Finding Lost Luggage

When we arrived at Copenhagen airport earlier this week to fly to Toronto via Helsinki on Finnair the check-in area in Terminal 2 was in chaos due to a broken luggage system: every few minutes the system would start up again, a few bags would get through, a few more people would get checked in, and then things would break again and everything would come to a standstill for another 20 minutes.

Eventually we did get through and, somewhat surprisingly, our flight took off almost exactly on time. In retrospect we should have known this was a bad sign.

Eleven hours later when we arrived in Toronto I was happy to see my bag roll onto the carousel at the head of the line. Then we waited and waited and waited for Catherine’s bag — checked in at the same time and almost identical but for the colour. It never arrived.

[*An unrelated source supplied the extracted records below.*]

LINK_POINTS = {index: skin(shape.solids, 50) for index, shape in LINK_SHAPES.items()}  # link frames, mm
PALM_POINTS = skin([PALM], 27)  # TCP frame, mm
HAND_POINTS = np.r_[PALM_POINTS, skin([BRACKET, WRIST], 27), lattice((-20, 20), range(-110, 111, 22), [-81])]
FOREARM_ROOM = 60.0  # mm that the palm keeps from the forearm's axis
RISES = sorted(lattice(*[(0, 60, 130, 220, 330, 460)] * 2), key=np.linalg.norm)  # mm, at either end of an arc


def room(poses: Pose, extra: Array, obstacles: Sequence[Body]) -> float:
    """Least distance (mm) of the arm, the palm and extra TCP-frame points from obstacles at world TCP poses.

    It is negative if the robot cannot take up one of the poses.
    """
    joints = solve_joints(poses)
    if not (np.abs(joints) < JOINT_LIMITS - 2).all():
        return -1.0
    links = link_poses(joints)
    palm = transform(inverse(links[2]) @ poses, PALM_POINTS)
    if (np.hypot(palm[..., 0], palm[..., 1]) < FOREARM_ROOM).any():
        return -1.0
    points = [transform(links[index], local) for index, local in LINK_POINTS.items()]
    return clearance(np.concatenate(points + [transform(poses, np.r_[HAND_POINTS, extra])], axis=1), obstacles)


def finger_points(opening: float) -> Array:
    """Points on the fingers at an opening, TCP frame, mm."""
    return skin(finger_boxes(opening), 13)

As a result I got to know a lot about the lost luggage system that the airlines have built. Here’s a few things I learned that you might find helpful when this happens to you:

  • If your destination is an airport that’s not a “hub” for your airline, but is rather a rarely-visited or seasonal destination, it’s likely that the airline won’t have a dedicated staff on the ground and has outsourced “ground handling” to another company (indeed this is often the case even if you are flying through their hub). In our case Finnair appeared to have no local staff in Toronto and Servisair was the local contractor.
  • Don’t throw away the luggage tags of any bags that do arrive. I made the mistake of throwing away the tags on my suitcase before we realized that Catherine’s had gone missing, and so the Servisair clerk had no way of telling which bag needed a trace. Fortunately I was able to fish my tag out of the garbage.
  • Make sure you hold onto your luggage tag “receipt” — that’s the portion of the luggage tag they peel off and stick onto your boarding pass or passport when you check in. I never realized how important this was to the process of tracking a missing bag: it has the all-important tag number that’s needed to initiate everything.
  • Before you leave the airport make sure you have (a) the phone number of the ground handling agent where you can call for updates and (b) the WorldTracer file number for your lost luggage. WorldTracer is a cross-airline system for tracing baggage, and for airlines that belong you can use a web application — here’s the one for Finnair — to get status updates on your trace.
  • The “file number” that the ground agent gives you might not be the full file number. We were given one in the form “AYXXXXX” (AY is the airline code for Finnair) that WorldTracer wouldn’t accept: it turns out that we needed to prepend the airport code for our destination airport — YYZ — to this code (so that it became “YYZAYXXXXX”).
  • Don’t expect there to be a 24/7 call centre that you can call for updates. In our case the Servisair office in Toronto was open from 10:00 a.m. to 6:00 p.m. daily, but the number was never actually answered by anyone and we always had to leave a message and wait for a call back.
  • Don’t expect the local ground agent to feel any greater sense of responsibility to the airline you traveled on. Our agent was helpful, but made it clear that Finnair wasn’t providing him with the digital information he really needed to help us, and wasn’t in a position to do anything about this.
  • Don’t expect compensation for out-of-pocket expenses at the airport: I’m not sure what the regulations are about this, but when we asked in Toronto we were told that Catherine could get a voucher for expenses only if the bag didn’t show up in 48 hours.
  • Don’t expect the bag to show up soon. In our case Finnair only flies from Helsinki to Toronto three times a week, and we were warned not to expect the bag to arrive before the next flight, and perhaps not even until the one after that.
What Catherine's WorldTracer screen looked like

As it happens, Catherine’s bag was ready for us to pick up at the airport on the Saturday after it went missing on Tuesday, just in time for us to pick it up and fly back to Charlottetown. Catherine had a devil of a time finding where to pick up the bag at Terminal 3 in Toronto — she ended up at an office that was neither Finnair nor Servisair. Oddly, she had to show neither identification nor the original baggage tag to be able to retrieve her bag.

As you might imagine, she’s very happy to be back in Charlottetown and wearing clean clothes again.

Comments

Isaac Grant's picture
Isaac Grant on July 6, 2009 - 12:32 Permalink

A lot of credit cards have lost travel luggage insurance as well, which I believe doesn’t have a 48 hour wait time to use. Of course, probably depends on the credit card.